A retired professor of literature and linguistics
and a former director of graduate studies in English at the University
of Toledo, Cheney's career in teaching spanned 34 years. Most recently,
Cheney taught at UT from 1965 until his retirement in 1990, during
which time he also was director of graduate studies in English.
Before that, he taught English and American literature at Lewis
and Clark College in Portland, Ore., from 1956 to 1958, and then
taught linguistics, English, and American Literature at Southwest
Missouri State University from 1958 to 1965.
Cheney was also an author and editor who published
many articles on Leigh Hunt, a poet and essayist of the English
Romantic Period, and a number of articles on animal symbolism in
the literature of the Elizabethan Period. In retirement, Cheney
continued his research of Leigh Hunt's letters.

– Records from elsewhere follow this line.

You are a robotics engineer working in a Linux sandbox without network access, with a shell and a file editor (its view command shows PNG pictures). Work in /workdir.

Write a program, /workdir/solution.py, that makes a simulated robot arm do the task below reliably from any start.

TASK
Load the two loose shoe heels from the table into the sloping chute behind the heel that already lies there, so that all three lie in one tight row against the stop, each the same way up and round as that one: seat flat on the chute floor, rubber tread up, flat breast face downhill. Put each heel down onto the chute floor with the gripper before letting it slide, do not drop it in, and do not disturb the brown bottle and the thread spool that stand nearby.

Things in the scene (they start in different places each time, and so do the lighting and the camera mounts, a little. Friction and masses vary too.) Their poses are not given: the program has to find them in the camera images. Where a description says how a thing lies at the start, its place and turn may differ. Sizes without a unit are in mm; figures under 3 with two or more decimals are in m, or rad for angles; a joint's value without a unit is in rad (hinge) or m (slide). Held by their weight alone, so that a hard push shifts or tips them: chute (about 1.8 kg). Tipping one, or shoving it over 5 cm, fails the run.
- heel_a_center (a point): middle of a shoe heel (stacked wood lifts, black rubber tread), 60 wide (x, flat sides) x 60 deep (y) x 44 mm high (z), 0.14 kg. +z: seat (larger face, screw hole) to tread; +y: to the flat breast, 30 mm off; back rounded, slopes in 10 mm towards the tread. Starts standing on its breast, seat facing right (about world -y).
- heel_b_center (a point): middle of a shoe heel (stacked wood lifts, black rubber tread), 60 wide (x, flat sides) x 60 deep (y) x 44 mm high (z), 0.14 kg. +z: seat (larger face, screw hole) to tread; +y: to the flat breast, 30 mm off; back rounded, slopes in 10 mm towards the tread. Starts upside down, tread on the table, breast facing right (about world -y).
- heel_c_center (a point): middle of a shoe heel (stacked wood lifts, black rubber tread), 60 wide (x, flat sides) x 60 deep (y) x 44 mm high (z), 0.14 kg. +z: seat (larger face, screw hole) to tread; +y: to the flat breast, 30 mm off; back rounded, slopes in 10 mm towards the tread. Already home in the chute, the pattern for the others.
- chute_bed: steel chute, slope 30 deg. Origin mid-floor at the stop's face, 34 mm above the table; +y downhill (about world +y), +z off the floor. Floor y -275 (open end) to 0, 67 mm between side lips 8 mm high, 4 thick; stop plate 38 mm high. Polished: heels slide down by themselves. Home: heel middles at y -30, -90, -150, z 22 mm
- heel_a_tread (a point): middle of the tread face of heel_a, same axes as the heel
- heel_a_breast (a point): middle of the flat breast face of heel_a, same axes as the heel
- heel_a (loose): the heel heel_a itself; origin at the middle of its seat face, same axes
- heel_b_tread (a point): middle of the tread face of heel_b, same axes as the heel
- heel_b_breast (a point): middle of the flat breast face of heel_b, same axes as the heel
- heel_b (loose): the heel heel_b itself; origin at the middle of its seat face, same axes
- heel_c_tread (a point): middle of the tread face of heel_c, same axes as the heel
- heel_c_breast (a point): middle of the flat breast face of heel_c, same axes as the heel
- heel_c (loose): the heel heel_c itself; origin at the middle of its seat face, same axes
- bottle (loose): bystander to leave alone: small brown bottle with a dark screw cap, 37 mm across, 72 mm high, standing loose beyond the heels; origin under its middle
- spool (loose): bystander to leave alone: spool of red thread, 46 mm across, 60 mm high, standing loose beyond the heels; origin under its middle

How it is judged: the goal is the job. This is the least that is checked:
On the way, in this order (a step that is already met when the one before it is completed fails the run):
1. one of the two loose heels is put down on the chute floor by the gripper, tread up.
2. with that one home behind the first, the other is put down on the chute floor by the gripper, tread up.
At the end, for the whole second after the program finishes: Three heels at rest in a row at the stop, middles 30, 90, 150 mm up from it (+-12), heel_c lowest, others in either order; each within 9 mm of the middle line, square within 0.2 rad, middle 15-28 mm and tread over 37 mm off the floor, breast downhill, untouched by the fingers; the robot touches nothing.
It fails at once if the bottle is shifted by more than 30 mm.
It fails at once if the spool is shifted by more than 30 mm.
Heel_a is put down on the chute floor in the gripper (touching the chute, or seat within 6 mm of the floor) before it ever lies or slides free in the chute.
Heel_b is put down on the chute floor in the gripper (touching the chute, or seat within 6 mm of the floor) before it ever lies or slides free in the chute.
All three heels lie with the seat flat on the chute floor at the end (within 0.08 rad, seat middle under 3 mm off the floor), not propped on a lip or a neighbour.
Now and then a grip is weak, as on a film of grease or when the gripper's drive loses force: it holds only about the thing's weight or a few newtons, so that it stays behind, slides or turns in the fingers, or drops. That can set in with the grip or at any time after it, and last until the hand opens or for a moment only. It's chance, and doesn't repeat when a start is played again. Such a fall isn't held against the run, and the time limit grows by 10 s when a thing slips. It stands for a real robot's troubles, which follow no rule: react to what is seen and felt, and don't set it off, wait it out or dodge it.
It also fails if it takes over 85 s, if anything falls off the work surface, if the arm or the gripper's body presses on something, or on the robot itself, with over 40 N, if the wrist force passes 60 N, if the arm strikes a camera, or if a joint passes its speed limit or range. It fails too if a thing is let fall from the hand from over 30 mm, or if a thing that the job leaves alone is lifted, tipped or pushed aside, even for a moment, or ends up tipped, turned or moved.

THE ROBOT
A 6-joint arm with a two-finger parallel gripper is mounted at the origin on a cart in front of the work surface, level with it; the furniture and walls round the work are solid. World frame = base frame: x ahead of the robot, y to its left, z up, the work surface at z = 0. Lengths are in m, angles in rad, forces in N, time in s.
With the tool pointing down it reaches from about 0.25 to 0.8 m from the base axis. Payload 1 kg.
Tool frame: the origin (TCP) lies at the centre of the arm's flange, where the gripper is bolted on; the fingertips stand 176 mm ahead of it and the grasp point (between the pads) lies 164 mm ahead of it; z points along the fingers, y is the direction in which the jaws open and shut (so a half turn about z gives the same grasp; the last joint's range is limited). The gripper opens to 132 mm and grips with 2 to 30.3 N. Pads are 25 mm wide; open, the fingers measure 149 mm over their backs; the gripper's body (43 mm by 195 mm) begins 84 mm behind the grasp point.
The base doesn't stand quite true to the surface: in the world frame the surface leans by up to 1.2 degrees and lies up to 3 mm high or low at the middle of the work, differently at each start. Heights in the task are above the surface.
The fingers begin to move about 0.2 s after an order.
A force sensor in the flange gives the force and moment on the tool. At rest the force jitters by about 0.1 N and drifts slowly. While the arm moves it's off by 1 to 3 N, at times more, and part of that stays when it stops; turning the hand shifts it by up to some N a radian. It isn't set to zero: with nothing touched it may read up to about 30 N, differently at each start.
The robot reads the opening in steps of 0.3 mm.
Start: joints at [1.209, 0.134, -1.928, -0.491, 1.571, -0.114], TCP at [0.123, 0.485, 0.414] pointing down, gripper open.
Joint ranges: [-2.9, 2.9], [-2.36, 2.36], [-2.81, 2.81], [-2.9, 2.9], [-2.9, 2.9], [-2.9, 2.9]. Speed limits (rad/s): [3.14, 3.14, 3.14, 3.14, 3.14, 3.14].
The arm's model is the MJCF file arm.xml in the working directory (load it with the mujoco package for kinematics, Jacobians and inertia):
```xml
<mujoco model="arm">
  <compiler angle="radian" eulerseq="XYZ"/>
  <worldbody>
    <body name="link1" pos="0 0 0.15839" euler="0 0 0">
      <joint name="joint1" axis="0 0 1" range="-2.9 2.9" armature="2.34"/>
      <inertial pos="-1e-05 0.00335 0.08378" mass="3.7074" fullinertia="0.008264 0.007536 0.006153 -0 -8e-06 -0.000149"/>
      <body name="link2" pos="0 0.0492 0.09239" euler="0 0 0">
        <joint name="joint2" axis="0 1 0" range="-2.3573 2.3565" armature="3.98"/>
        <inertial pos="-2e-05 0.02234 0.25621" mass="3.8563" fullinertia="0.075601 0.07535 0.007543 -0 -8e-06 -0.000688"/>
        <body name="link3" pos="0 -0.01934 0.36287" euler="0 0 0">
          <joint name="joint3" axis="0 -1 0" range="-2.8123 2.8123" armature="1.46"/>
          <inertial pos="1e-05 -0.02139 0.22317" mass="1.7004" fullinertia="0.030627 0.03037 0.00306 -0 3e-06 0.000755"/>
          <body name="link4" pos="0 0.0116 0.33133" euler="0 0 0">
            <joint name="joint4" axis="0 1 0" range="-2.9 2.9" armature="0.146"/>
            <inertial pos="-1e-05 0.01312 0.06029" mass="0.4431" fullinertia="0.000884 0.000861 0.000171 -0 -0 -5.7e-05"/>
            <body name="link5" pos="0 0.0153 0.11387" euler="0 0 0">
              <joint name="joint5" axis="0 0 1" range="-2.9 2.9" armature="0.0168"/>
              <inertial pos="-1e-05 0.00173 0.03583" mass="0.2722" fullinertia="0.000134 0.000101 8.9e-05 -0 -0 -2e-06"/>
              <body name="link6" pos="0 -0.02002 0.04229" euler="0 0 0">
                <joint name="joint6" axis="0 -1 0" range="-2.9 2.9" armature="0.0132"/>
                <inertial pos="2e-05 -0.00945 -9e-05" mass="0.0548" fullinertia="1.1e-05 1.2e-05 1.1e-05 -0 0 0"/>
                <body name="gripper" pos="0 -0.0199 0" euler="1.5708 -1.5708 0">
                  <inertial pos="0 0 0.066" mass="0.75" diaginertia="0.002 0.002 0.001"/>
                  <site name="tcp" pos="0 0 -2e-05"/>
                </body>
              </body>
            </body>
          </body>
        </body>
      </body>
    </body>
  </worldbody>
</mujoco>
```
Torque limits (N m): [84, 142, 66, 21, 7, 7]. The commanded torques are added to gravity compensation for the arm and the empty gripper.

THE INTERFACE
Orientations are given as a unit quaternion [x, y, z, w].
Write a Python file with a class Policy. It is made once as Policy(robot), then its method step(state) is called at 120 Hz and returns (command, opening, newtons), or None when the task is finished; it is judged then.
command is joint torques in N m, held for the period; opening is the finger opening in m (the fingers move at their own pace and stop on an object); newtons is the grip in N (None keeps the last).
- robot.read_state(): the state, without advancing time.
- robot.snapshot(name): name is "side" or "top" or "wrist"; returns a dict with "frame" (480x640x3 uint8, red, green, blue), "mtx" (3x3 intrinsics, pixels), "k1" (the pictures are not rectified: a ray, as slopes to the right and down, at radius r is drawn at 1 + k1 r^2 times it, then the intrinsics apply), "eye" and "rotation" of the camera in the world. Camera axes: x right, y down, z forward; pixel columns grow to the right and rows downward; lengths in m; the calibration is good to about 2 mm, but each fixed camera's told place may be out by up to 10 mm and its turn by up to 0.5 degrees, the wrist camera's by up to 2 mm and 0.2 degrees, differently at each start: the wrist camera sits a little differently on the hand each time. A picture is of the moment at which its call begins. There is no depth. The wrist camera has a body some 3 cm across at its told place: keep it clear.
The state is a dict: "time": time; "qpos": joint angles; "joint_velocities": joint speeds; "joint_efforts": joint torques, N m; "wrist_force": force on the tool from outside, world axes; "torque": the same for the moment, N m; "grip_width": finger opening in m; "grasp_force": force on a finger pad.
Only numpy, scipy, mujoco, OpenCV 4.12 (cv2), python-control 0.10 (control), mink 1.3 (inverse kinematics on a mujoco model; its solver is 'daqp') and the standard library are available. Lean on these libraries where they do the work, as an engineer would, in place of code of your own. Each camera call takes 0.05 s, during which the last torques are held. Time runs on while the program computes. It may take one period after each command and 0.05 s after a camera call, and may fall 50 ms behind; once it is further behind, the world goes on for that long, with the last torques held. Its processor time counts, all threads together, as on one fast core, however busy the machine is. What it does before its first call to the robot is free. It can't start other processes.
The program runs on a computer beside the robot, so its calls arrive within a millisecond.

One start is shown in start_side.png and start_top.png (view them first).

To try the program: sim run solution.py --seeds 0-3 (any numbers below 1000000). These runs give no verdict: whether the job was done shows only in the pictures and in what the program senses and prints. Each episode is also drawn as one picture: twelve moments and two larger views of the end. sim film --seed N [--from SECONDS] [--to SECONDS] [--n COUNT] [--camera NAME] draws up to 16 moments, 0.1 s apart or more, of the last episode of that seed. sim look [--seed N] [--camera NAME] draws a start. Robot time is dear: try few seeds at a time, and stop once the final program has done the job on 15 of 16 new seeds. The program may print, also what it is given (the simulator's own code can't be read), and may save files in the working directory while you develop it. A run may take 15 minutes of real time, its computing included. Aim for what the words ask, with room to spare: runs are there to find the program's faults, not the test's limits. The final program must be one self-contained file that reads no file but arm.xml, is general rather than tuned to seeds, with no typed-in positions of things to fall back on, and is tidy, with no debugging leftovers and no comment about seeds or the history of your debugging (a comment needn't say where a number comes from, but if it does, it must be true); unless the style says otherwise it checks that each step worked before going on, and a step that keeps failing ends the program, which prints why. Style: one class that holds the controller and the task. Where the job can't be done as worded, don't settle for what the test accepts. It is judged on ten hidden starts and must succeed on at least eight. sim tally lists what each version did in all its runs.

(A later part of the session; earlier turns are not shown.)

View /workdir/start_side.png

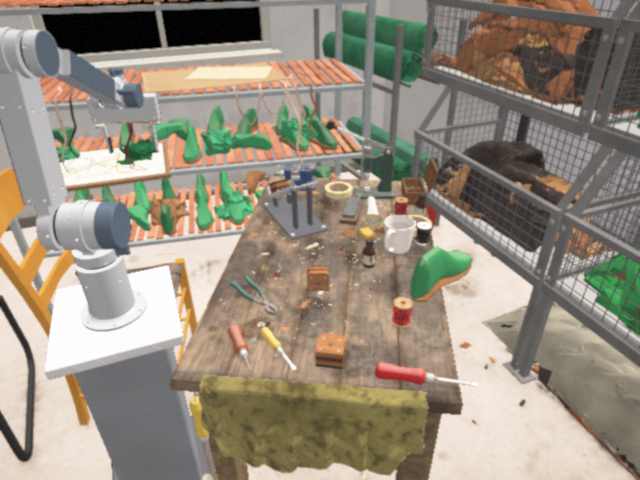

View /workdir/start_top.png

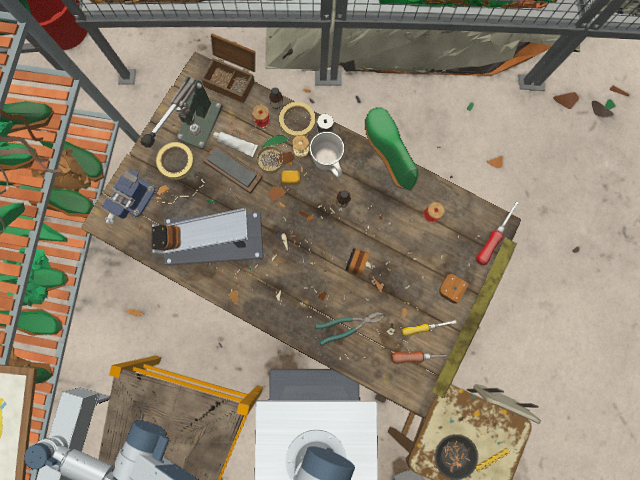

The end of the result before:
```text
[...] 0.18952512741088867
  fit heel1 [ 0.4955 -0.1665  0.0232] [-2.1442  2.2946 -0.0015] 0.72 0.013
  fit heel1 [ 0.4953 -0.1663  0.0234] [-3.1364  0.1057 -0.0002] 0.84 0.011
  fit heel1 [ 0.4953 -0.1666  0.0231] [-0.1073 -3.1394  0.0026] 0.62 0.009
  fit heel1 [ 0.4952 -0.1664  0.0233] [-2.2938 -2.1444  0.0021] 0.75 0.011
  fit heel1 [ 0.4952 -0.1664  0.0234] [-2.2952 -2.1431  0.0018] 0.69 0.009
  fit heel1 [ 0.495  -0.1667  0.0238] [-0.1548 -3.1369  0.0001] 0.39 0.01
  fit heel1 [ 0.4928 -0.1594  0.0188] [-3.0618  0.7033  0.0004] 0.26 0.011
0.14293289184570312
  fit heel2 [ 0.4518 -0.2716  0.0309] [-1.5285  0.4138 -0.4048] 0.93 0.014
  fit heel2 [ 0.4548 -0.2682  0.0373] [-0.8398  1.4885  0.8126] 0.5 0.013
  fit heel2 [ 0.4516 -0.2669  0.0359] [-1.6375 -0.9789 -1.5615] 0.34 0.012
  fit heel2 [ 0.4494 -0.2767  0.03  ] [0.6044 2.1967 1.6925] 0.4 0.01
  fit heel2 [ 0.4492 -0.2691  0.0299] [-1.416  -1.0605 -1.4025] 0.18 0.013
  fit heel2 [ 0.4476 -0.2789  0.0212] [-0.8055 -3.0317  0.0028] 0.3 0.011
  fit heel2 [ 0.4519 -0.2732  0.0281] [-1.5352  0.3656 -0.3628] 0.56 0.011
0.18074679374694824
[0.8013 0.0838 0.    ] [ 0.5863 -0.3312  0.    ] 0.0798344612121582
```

A native of Castle Dale, Utah, Cheney graduated
from Snow High School in 1939 in Ephraim, Utah, where he attended
Snow College from 1939 to 1941. He later served in the Army in the
South Pacific until his honorable discharge in 1946. After the war,
Cheney resumed his studies, receiving bachelor's and master's degrees
in English from the U of U, a master's degree in English from Harvard
in 1950, and a doctorate in English from the former State University
of Iowa in 1955.
Cheney was a member of the Modern Language Association,
Midwest Modern Language Association, Modern Humanities Research
Association, the Shakespeare Society, Milton Society of America,
Phi Beta Kappa, and Phi Kappa Phi.
David R. Cheney is survived by his wife of 57 years,
Patricia Snow Cheney; daughter Pamela Angle; sister KaraLynn Chamberlain;
brother Vernon; and a grandson.
In lieu of flowers, the family suggests donations
to the University of Toledo's English Department, or Foundation
Park Care Center in South Toledo.
Edited
from a 6/22/2006 article in the Toledo (Ohio) Blade.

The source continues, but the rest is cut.